Bilişsel Davranışçı Terapi:

Bilişsel davranışçı terapi (BDT) kişinin düşünce yapısında, algısında, olayları yorumlayış şeklinde, duygusal tepkilerini ve davranışlarını belirlediği kurama dayanır. Bu sebeple, terapideki amaç, kişinin olumsuz ve işlevsel olmayan düşüncelerini yeniden şekillendirerek, yerine gerçekçi ve olumlu düşünce biçimleri koymaktır. Bu şekilde kişinin duygu ve davranışlarının değişmesi sağlanır.

BDT iki temel ilkeye dayanır:

  • Bilişlerimiz, duygu ve davranışlarımız üzerinde etkilidir.
  • Davranışlarımız, düşünce şeklimizi ve duygularımızı etkiler.

Bu nedenle BDT, bireylerin olayları algılama, yorumlama ve anlam yükleme şekilleriyle ilgilenerek, yanlış algıları, yanlış yorumlamaları, işlevsel olmayan otomatik düşünceleri değiştirmeye odaklanır.

Birey içsel süreçlerinin bir kısmını farkında olmasa bile, terapi desteği ile oluşan bilinçli çabayla, bunların bir kısmına ulaşabilir, farkına varabilir.

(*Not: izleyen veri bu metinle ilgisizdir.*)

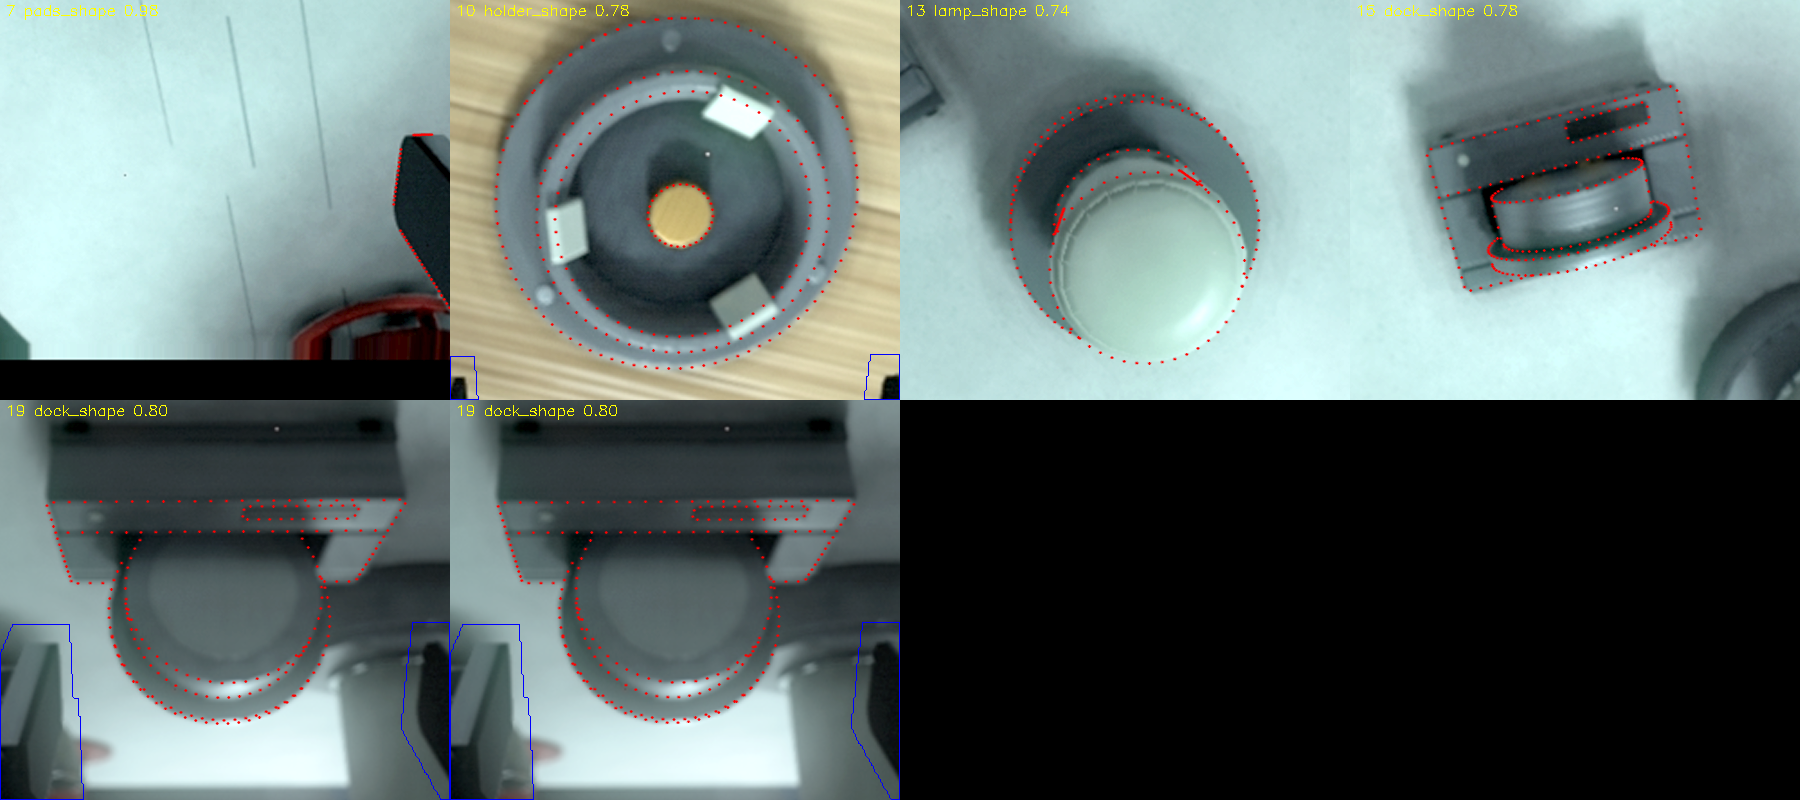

Otomatik Düşünceler: Aklımıza kendiliğinden gelen, sıklıkla fark edilmeyen, genelde sadece eşlik eden duygunun fark edildiği düşüncelerdir.

Ara İnançlar ve Kurallar: Yaşantı ve gözlem ile edinilen bilgiler, kişi tarafından dile getirilmese bile, bunlara inanıldığı için, farkında olmadan bu inanç ve kurallara göre hareket edilir.

Birey, hayatı boyunca yaşadıklarından, “Eğer başarısız olursam, insanlar beni sevmez” şeklinde bir ara inanca sahip olduysa, başarılı olmak için üzerinde fazlaca baskı hissedecektir. Aynı şekilde eğer “İnsanlardan yardım istemek bir güçsüzlük ifadesidir” şeklinde bir kurala inanıyorsa, genellikle işlerini yardım almadan, tek başına yapmaya çalışacaktır.

Temel İnançlar: Kişilerde olumlu ya da olumsuz temel inanç şeklinde 2 türde görülen, geçmiş deneyimler sonucunda oluşmuş olan, genel olarak çaresizlik, değersizlik, sevilmeme şeklinde 3 ana başlıkta toplanan inanç sistemleridir.